The development of America’s first ever current account deficit under
the Bretton Woods system appeared at $400 million in Q1 1971 and grew
to $1.17 billion by Q4, a tenth of one percent of GDP. That was enough
to send US trade partners scrambling for payment in US Treasury gold
rather than soon-to-be devalued dollars. In response, Richard M. Nixon
first "temporarily suspended" gold convertibility, then devalued the
dollar twice two years later in 1973. Gold convertibility was never
restored. In the intervening years, the US current account deficit has
ballooned to $183 billion, by a factor of 158 while US GDP grew by a
factor of only 12.
Central banks have not had to use their gold reserve parachutes, but
the circumstances we face today are precisely what they are there for:
to permit the simultaneous reflation of all currencies in the event
that another 1930s style global deflation recurs.
To us, the question of a global reflation of currencies and deflation
of debt against gold is a matter of when and how not if. The cost will
be born unequally, with debtors like the US gaining more benefit and
creditors like Japan and China less. In a world where trillions in
currencies swim the global currency markets sea daily, the
re-institution of an international gold standard with some formula of
fixed exchange rates, even if temporary, will be wildly disruptive and
costly to the global economy, and more to some nations than others.
This is why we don’t see this happening until global economic
conditions resulting from debt deflation grow much more dire; the
economic and political costs of the ongoing debt deflation must
outweigh the costs of implementing a new international gold standard.
More daunting, as the costs and benefits of that solution are unequal,
who will provide the necessary leadership? Imposing a new world
monetary order in 1944 was a simple matter in the wake of WWII when
only one nation, the US, stood economically and militarily strong
enough to drive all nations to consensus. In a multi-polar world, how
will consensus be gained, especially if economic hardship is once again
motivating populations to demand expedient solutions, and autocratic
government makes a comeback, never mind that one major party at the
table, China, is autocratic now?
Will gold re-monetization make me rich if I own gold?

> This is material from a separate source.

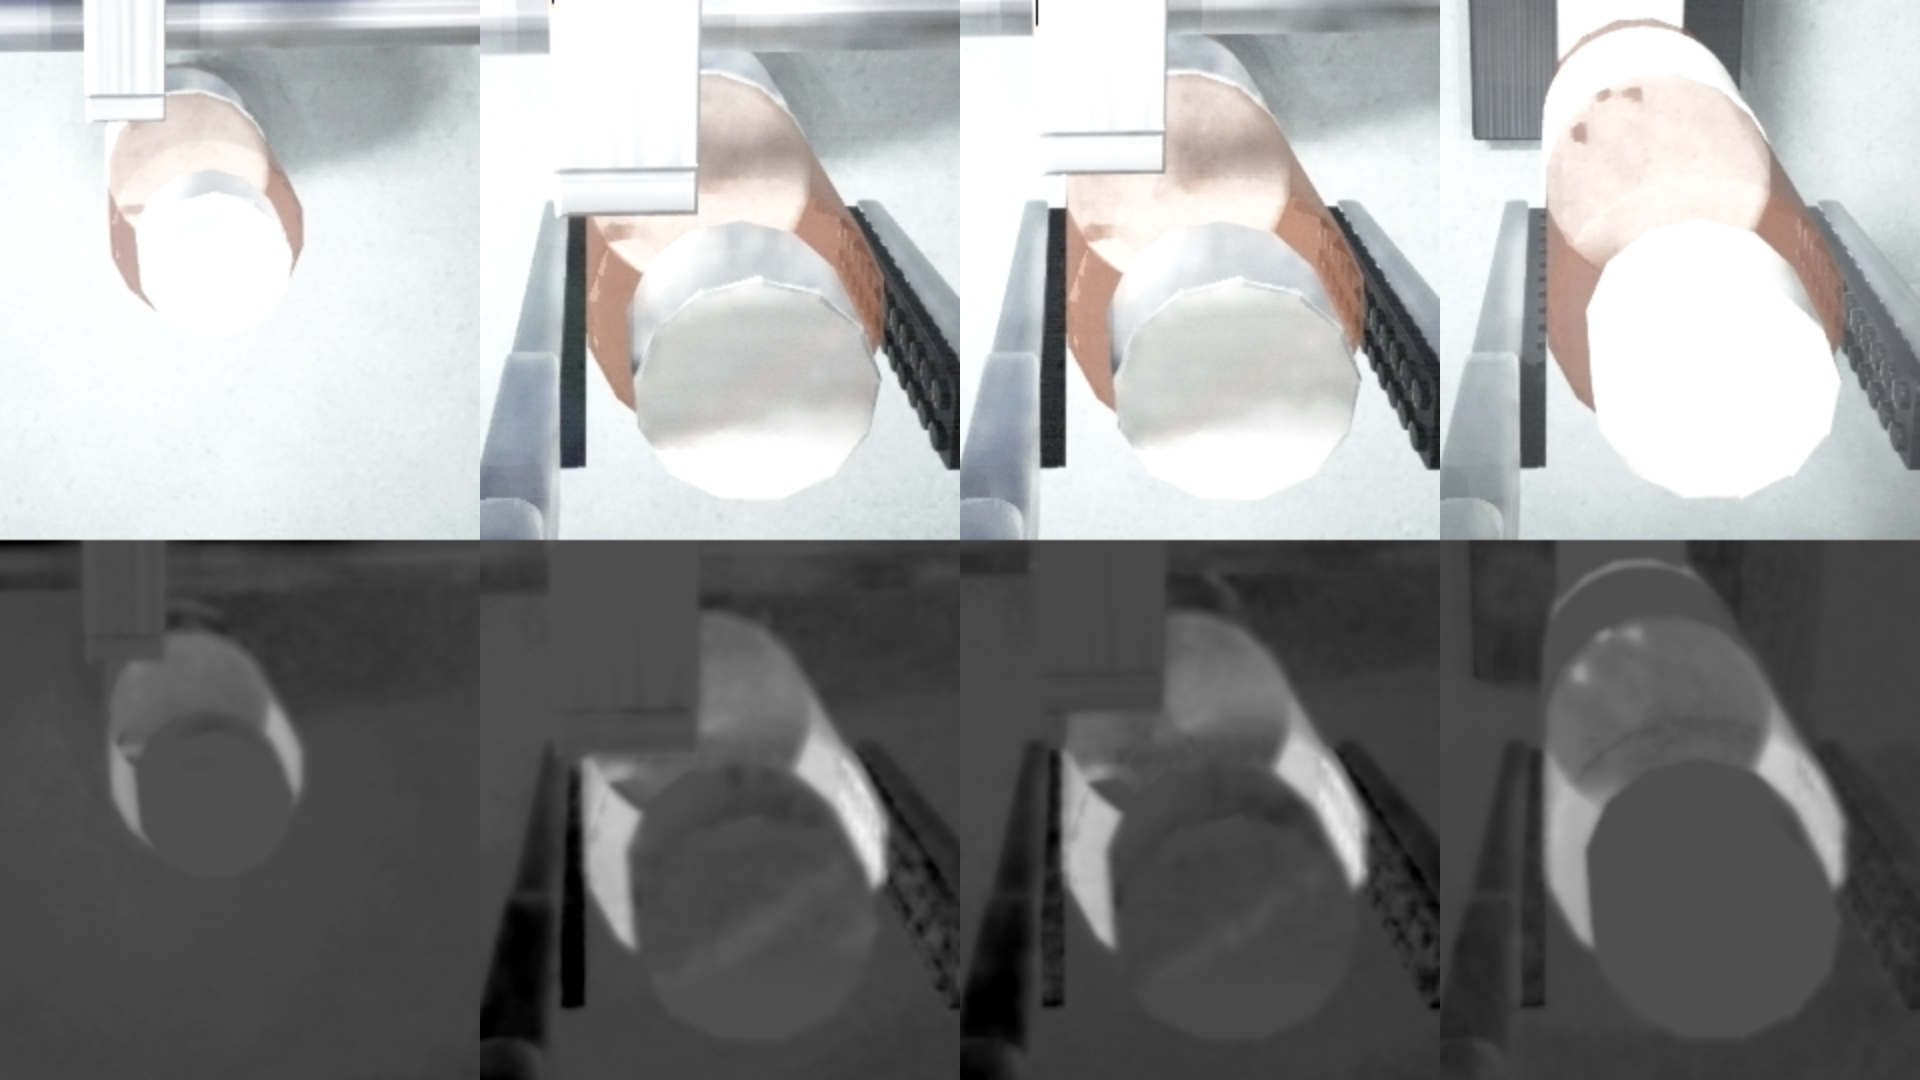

Is gold re-monetization good for gold owners? We’ve seen calculations
of potential future post re-monetization prices such as those suggested
by Larry Edelson over at Money and Markets
ranging from $5,300 to $53,000 per ounce. We have since 2001 forecast a
$5,000 peak gold price, but that estimate is based on a set of metrics,
such as the ratio of gold to the DOW that we anticipate at the top of a
global currency crisis, not post re-monetization gold reserve ratios.

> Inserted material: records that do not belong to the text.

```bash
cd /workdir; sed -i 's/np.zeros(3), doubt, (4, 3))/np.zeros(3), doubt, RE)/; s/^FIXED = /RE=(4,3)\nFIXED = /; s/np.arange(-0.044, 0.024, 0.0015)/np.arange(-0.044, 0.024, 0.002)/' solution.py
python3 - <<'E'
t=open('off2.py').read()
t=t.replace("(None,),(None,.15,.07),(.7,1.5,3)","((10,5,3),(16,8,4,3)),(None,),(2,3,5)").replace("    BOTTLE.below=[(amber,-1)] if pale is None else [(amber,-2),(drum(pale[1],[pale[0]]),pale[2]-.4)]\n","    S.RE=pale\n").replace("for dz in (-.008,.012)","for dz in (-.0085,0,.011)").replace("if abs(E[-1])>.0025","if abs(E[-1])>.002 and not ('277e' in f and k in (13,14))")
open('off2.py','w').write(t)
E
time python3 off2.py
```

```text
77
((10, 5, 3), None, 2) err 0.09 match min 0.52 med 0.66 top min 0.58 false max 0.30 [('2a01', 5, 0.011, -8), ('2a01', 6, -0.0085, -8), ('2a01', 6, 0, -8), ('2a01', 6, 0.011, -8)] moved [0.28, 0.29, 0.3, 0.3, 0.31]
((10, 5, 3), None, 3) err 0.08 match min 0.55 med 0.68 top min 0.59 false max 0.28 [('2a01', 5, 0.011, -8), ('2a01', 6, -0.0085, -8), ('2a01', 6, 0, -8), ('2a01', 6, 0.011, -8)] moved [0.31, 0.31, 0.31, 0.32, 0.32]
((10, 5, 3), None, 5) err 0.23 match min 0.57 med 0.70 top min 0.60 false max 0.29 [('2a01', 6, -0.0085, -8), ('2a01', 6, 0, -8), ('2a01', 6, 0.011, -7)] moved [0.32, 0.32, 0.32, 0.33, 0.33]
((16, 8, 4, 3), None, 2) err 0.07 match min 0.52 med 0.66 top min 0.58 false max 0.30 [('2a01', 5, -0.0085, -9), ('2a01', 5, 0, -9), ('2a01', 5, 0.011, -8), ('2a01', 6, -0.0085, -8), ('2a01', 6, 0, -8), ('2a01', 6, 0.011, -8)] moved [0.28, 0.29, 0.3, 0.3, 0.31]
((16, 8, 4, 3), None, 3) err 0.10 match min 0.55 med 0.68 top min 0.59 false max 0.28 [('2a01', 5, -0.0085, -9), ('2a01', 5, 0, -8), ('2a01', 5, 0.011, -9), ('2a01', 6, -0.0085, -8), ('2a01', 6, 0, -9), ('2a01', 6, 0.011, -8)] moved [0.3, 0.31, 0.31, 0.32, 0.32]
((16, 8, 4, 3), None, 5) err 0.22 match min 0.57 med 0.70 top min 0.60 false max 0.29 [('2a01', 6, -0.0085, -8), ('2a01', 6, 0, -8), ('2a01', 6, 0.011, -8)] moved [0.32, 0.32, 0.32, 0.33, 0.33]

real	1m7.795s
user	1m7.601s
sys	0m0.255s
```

Less important than the gold price to gold owners, however, is the ugly
political and legal environment, not to mention the social atmosphere,
that is likely to exist at the time that economic conditions drive
international parties to the table to hammer out a new international
gold standard.
The range of future popular opinion of private gold holders under those
drastic circumstances ranges from villain or hero and everything in
between. If gold owners are vilified, you can count on a less than
friendly government policies on gold taxation and possession. The 1933
confiscation was strictly old school; the modern approach is more
likely to take the form of a 90% capital gains tax on private gold
sales with high penalties to encourage sales to the government at a
fixed price and slow a popular rush to the metal, and of course create
an enormous black market in the bargain. If that sounds paranoid, you
haven’t been watching the news lately.
To time a new international gold standard you have to think in terms of
the G-20 time-line. A year into the debt deflation, global leaders have
yet to acknowledge it is the root problem, let alone do anything but
issue vague “should do this” and “should do that” official statements,
let alone propose a radical solution like gold re-monetization to bring
the devastating effects of debt deflation under control. Our forecast
two years ago of a severe post housing bubble recession was strictly
tin foil hat at the time, as was our call of a bottom in the price of
gold 2001, as this latest forecast will appear to many.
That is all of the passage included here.